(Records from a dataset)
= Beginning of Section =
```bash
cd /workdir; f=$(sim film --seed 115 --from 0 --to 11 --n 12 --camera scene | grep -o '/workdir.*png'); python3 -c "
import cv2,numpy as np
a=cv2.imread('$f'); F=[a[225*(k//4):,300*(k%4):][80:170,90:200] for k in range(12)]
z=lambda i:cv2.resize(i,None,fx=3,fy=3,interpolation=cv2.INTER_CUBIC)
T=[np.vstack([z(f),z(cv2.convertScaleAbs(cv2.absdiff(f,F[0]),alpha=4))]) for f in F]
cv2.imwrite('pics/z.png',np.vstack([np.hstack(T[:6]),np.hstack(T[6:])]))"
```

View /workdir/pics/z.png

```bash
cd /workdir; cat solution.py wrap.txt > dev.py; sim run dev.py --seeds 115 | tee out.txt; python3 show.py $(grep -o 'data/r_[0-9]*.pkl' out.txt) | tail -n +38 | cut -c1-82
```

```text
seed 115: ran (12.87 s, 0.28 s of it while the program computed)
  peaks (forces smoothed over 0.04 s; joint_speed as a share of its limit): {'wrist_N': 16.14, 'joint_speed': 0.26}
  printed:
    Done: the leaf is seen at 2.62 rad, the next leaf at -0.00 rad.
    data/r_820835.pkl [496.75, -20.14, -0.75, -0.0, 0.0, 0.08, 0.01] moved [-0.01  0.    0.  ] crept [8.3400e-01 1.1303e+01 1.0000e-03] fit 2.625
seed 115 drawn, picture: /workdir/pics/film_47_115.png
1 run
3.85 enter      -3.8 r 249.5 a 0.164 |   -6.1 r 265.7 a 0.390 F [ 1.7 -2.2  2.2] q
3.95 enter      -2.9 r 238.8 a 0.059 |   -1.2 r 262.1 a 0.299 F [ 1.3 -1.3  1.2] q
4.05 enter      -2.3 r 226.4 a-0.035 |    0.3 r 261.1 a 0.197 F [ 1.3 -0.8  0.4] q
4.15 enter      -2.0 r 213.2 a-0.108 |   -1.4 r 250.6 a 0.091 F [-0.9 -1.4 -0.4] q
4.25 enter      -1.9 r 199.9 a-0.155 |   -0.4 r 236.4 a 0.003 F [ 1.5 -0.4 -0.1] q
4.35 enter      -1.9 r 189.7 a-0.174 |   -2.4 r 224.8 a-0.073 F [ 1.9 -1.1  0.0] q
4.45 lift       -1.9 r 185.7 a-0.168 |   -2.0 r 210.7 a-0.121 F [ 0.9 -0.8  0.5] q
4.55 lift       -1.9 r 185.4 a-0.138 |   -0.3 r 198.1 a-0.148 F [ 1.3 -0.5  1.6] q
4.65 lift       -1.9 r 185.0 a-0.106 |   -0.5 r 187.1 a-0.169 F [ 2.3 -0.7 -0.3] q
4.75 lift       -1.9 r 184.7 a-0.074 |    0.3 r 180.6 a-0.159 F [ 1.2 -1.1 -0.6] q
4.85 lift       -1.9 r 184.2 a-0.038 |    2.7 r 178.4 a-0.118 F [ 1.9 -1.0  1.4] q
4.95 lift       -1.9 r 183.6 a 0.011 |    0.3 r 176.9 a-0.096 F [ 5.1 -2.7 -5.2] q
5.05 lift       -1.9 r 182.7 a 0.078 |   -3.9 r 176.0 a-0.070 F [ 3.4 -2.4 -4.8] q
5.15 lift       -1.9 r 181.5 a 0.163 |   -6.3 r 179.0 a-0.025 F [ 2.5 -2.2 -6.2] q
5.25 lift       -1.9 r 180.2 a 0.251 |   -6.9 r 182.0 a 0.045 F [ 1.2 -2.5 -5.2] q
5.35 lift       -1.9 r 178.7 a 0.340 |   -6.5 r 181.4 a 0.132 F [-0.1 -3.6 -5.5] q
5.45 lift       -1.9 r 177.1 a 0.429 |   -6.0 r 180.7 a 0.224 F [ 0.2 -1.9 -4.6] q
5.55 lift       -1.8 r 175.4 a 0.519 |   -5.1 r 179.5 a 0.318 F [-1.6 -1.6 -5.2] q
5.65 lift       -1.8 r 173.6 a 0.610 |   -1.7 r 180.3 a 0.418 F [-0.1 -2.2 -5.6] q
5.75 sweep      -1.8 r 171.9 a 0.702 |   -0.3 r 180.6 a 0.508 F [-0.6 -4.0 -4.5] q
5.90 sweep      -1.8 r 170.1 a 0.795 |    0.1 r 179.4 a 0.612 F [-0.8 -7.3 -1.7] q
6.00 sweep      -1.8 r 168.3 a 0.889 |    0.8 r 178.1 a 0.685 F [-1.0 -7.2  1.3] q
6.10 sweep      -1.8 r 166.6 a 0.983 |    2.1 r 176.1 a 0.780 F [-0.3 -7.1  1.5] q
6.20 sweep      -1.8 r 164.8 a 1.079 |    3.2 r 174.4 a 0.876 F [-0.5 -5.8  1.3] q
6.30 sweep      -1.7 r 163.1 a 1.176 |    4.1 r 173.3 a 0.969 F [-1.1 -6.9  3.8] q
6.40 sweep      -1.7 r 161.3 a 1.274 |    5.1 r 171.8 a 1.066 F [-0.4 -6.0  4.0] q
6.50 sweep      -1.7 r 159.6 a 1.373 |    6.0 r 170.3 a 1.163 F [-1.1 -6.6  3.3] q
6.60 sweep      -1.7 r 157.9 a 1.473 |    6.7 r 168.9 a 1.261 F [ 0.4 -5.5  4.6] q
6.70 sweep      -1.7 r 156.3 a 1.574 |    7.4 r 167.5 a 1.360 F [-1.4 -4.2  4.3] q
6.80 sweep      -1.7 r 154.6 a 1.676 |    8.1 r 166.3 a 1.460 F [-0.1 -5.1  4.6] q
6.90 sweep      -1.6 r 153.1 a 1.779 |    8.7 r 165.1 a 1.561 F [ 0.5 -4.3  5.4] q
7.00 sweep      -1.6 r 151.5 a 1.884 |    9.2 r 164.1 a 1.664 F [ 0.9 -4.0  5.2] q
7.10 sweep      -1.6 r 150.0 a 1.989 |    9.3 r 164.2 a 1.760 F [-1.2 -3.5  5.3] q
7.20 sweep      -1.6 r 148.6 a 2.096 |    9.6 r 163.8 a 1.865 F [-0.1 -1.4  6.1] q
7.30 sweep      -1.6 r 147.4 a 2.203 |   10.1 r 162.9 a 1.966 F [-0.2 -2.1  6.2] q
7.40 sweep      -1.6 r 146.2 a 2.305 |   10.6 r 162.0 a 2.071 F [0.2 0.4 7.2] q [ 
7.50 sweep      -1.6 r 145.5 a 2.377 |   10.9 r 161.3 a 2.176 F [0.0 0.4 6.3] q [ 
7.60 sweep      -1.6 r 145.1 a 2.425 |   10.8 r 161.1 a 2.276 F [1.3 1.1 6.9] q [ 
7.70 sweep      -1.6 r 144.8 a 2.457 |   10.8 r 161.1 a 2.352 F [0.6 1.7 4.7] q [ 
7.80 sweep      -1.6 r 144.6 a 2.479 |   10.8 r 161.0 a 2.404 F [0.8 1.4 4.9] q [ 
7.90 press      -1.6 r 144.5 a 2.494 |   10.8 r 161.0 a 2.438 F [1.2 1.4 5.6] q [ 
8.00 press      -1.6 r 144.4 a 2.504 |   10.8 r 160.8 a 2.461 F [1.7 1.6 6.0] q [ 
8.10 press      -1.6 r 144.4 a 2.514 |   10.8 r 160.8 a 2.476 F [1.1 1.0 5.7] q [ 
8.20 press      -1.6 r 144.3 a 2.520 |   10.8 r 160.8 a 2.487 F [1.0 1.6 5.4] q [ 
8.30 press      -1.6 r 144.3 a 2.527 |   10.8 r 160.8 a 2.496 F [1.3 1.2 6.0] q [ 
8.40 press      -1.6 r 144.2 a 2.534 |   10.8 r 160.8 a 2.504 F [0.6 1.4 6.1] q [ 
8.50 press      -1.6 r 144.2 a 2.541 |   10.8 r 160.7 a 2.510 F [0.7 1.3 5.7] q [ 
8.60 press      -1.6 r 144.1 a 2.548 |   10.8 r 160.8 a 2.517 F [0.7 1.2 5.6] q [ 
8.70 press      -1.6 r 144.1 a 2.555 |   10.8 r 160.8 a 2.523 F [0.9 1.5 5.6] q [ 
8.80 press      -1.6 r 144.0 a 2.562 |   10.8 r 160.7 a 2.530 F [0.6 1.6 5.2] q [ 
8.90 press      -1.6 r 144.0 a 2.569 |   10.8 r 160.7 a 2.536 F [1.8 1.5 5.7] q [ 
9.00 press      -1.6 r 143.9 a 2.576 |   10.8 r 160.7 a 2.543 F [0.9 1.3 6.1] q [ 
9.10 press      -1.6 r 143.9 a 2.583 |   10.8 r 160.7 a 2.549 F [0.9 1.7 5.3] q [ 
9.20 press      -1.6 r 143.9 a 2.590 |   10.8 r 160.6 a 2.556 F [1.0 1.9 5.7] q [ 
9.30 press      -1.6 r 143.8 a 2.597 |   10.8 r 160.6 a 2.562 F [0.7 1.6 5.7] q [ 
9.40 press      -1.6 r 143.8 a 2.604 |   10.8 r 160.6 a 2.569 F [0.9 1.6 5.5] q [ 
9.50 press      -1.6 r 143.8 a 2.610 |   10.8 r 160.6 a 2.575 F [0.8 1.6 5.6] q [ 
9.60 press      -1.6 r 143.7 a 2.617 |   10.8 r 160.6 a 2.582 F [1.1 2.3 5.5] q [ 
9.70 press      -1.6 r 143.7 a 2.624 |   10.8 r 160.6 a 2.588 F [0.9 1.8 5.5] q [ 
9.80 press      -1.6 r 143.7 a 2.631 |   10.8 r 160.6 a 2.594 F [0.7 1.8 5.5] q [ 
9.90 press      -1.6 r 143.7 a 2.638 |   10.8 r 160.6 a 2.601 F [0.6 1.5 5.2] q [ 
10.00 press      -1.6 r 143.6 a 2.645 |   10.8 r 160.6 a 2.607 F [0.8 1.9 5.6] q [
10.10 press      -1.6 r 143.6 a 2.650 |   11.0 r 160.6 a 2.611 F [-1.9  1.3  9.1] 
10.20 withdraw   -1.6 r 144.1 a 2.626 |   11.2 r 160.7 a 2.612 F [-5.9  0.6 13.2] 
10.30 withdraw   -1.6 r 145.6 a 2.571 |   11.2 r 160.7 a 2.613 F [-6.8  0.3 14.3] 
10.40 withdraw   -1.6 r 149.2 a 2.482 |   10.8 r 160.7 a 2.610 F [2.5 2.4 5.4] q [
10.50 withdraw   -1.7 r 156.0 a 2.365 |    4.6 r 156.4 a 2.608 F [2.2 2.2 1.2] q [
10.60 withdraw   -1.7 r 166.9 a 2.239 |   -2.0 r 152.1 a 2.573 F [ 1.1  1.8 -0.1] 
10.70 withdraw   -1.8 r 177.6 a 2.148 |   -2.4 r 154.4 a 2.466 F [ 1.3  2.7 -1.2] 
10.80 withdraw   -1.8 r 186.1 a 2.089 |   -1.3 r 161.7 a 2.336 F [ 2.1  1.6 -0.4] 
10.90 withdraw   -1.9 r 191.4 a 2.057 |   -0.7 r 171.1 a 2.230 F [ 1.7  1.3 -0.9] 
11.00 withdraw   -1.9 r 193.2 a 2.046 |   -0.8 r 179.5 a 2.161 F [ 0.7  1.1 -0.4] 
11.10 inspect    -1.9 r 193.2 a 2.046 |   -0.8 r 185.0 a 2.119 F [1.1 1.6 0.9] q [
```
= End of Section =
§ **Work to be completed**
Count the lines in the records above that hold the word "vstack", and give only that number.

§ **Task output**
2